通知书原件在家里放着,明慈拍过照片,便主动点开手机相册给她看。

“好,你把照片发给杨老师,我们得存档。”

校长说完正事,瞟见他衣领下贴着医用纱布,语气关切地问了句:“小明,你胸口怎么弄伤了?没事吧?”

明慈眼睫低垂,平静道:“不小心刮伤了,谢谢校长关心,我先去教室了。”

或许是因为被人注意到胸口的伤,整个白天,明慈心神不宁。

直到下班,那种惴惴不安的感觉都没有消失。在他踏出大门那一刻,终于后知后觉地反应过来——伤口不疼。

上午还是正常的,但吃过午饭之后,他几乎察觉不到伤口的疼痛感。

明慈停住脚步,忍不住抬起手,隔着纱布抓了下锁骨。

不疼。

那片血肉模糊的伤口好像完全不存在。

明慈原地怔愣几秒,疾步走到大楼背面的角落,解开衣扣,揭掉纱布。

暮色浓重,手机灯光照亮眼前方寸之地,他低头看向自己的胸口。

肌肤光洁,没有一丝残缺。

更诡异的是,锁骨的红痣仍在那里,而且变得更大了,不能再称为痣,像猩红的烙印往下蔓延,几乎占据整片胸膛。

明慈不寒而栗,指尖缓缓抚过诡丽的猩红,脑中冒出各种各样的可怕猜测。

皮肤病?血管瘤?癌变?

不管是什么情况,他的身体肯定不正常了。

如果是重病……他治得起吗?治不起怎么办,等死吗?

明慈用力吸气,发泄般地狠狠抓过那片皮肤,尖锐的刺痛感随之袭来。

疼痛感让明慈勉强镇静下来,他一边点开手机网页,一边喃喃自语:“没事的,不能慌,也许只是常见病,明天去医院检查一下,肯定有办法去除掉,没什么大不了……”

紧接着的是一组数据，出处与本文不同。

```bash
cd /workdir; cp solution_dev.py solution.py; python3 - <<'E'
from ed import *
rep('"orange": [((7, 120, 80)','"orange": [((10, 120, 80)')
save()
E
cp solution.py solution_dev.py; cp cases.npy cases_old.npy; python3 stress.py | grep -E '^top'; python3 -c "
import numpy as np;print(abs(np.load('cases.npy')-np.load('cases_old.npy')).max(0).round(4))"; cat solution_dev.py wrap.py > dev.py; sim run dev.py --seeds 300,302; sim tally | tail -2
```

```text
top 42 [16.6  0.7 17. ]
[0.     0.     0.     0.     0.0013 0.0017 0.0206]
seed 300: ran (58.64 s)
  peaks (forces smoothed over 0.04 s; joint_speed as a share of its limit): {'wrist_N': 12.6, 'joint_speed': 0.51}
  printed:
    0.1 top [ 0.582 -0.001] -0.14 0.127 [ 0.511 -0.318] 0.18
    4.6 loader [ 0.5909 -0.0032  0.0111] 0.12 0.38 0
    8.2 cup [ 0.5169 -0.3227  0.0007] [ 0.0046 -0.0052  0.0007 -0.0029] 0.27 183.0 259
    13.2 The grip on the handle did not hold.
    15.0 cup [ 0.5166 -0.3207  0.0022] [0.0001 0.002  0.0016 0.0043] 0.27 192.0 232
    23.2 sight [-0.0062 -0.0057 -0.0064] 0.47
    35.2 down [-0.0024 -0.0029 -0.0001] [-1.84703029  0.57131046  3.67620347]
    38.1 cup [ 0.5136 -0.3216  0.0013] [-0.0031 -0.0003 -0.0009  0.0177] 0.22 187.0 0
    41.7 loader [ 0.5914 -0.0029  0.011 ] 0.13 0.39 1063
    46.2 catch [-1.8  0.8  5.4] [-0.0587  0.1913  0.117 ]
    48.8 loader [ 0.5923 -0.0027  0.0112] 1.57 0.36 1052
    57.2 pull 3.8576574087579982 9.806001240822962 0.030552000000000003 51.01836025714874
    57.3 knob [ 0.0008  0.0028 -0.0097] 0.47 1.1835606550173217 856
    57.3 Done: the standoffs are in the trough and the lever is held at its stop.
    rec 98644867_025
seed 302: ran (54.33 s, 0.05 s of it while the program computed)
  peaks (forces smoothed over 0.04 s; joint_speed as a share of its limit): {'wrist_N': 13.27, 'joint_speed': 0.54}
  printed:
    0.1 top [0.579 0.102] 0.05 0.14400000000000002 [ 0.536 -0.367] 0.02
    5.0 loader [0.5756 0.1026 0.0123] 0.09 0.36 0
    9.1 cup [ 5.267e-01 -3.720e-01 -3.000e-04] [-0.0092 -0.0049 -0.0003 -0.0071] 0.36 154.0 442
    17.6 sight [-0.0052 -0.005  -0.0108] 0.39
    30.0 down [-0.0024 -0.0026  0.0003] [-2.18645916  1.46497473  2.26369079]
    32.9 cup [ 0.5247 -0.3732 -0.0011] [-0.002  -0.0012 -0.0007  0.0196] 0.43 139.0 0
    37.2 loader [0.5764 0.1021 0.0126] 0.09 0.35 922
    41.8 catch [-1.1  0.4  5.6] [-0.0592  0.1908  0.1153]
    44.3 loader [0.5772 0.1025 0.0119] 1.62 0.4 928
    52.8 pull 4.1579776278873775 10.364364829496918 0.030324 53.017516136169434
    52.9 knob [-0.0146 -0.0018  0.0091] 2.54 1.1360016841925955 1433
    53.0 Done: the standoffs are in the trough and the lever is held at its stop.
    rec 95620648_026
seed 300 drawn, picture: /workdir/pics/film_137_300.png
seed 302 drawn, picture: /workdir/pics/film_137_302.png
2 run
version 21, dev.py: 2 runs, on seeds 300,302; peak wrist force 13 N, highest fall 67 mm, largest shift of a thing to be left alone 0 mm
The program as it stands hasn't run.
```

他在市医院的小程序里挂了号,随即系好衣扣,转身走向人来人往的大街。

晚上七点半,明慈回到家。

丝毫没有食欲,只觉得疲倦至极,身体仿佛被掏空,连脑子都昏昏沉沉的。

他匆匆洗了澡就躺到床上,闭上眼很快睡着了。

时间悄然流逝,夜色越发浓郁,怪影在黑暗中蔓延,涌动,不断长大。

柔软、温暖、湿润,宛如猩红血肉凝聚成形。

没有大脑却能思考,没有唇舌却能出声,没有眼睛却能注视,没有手掌却能抚摸。

“明慈。”

以扭曲古怪的腔调倾吐人语,唯一熟练的词语是宿主的名字。

“我、的……是、我的……是我的……”

言辞支离破碎,断断续续,每一个字音都流淌着强烈又灼热的独占欲。

猩红肢躯展开,血肉薄毯完全覆盖沉睡的宿主,感知他轻柔的呼吸、缓慢的心跳,凝视他潮红的脸颊、战栗的肌肤,

品尝他沁出的汗水、唇舌的津液。

直到宿主呼吸逐渐急促,心跳不断加速,被反复舔舐过的眼睫猝然掀开。